THOMAS DIGGS THORP is a native son of Grant county and a citizen of excellent standing in this part of the state. His life in this county has been a widely useful one, and he has filled prominent places in public life during the years of his active career. In educational matters he was ever foremost, and he practiced law for some years in this county, but the great work of his life has been in the ministry of the Methodist Episcopal church, in which he was prominent for many years.


The parents of Thomas D. Thorp were Rev. Alfred and Becca (Moor- man) Thorp, both natives of North Carolina. The father and mother came to Indiana when children, locating first in Wayne county and coming on to Grant county in about 1832, when he settled on the farm which became the family homestead, and which is still in possession of the family, or rather is now owned by the youngest sister of Mr. Thorp of this review.


Rev.
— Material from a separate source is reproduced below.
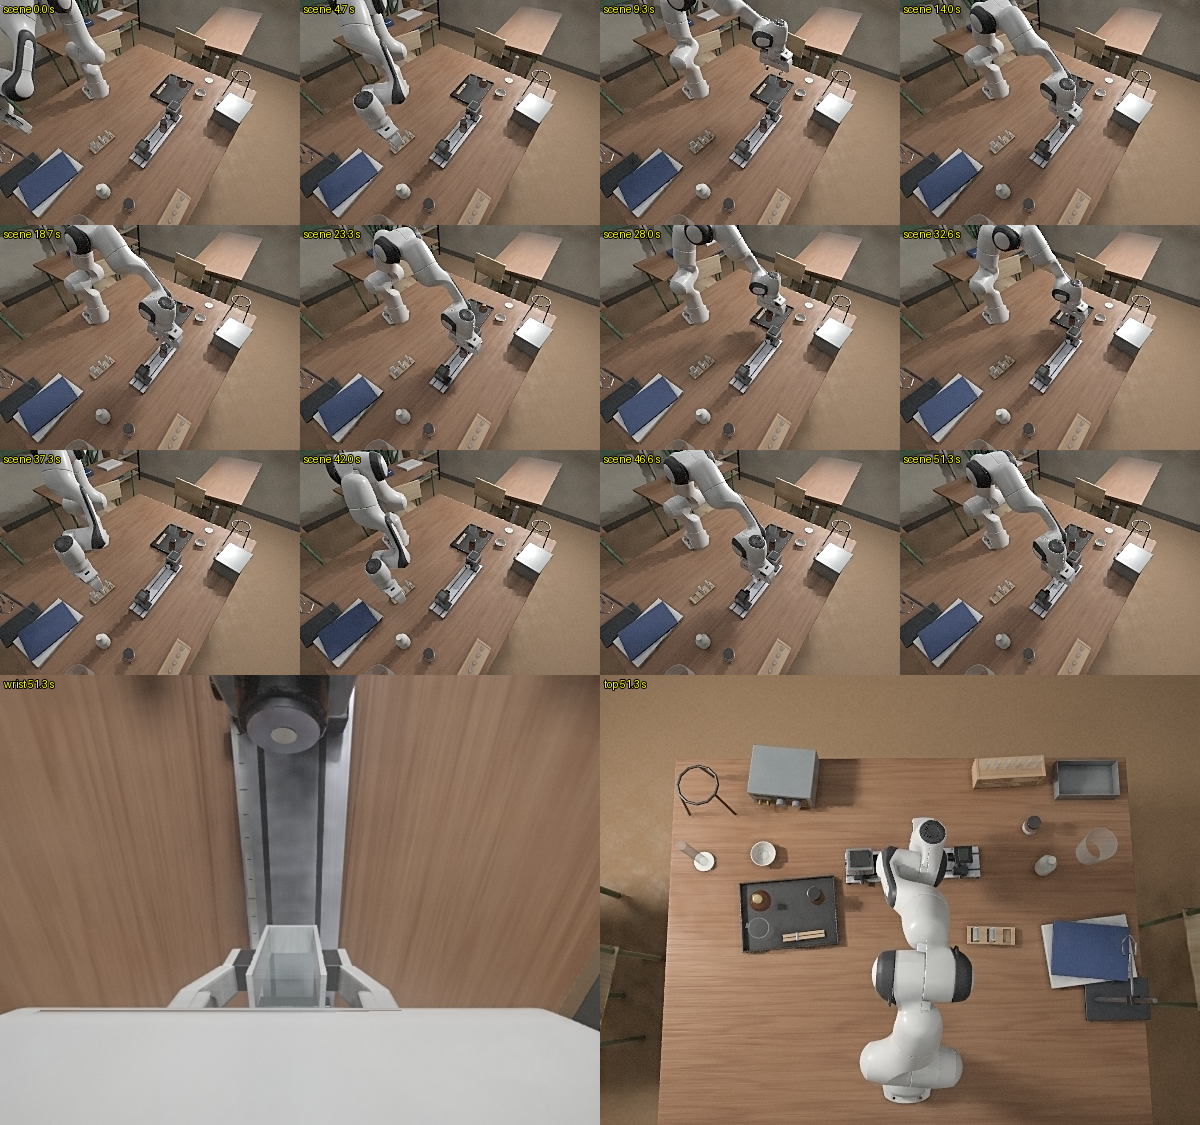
Alfred Thorp was a minister of the Wesleyan church and he organized the first Methodist Episcopal church in this vicinity, in which he was a preacher at the time of his death. He lived on his farm all his life, and to him and his wife were born ten children, four of whom are living today. They are briefly mentioned as follows: Mrs. Julia Ann Brookshire, now a resident of Pasadena, California ; Mrs. Ursula Double Tuttle, of Fairmount, Indiana ; Mrs. Mary P. Burnier, of Grant county ; and Thomas D. Thorp, of this review. The mother of these was a daughter of the Moorman family, as has already been mentioned, but she was closely connected with the Diggs family, famous in English history, representatives of which came to the colonies and came to be known among the First Families of Virginia. The family was prominent in the history of the Old Dominion for more than a century. Rev. Thorp died in 1848, his widow surviving him until 1891.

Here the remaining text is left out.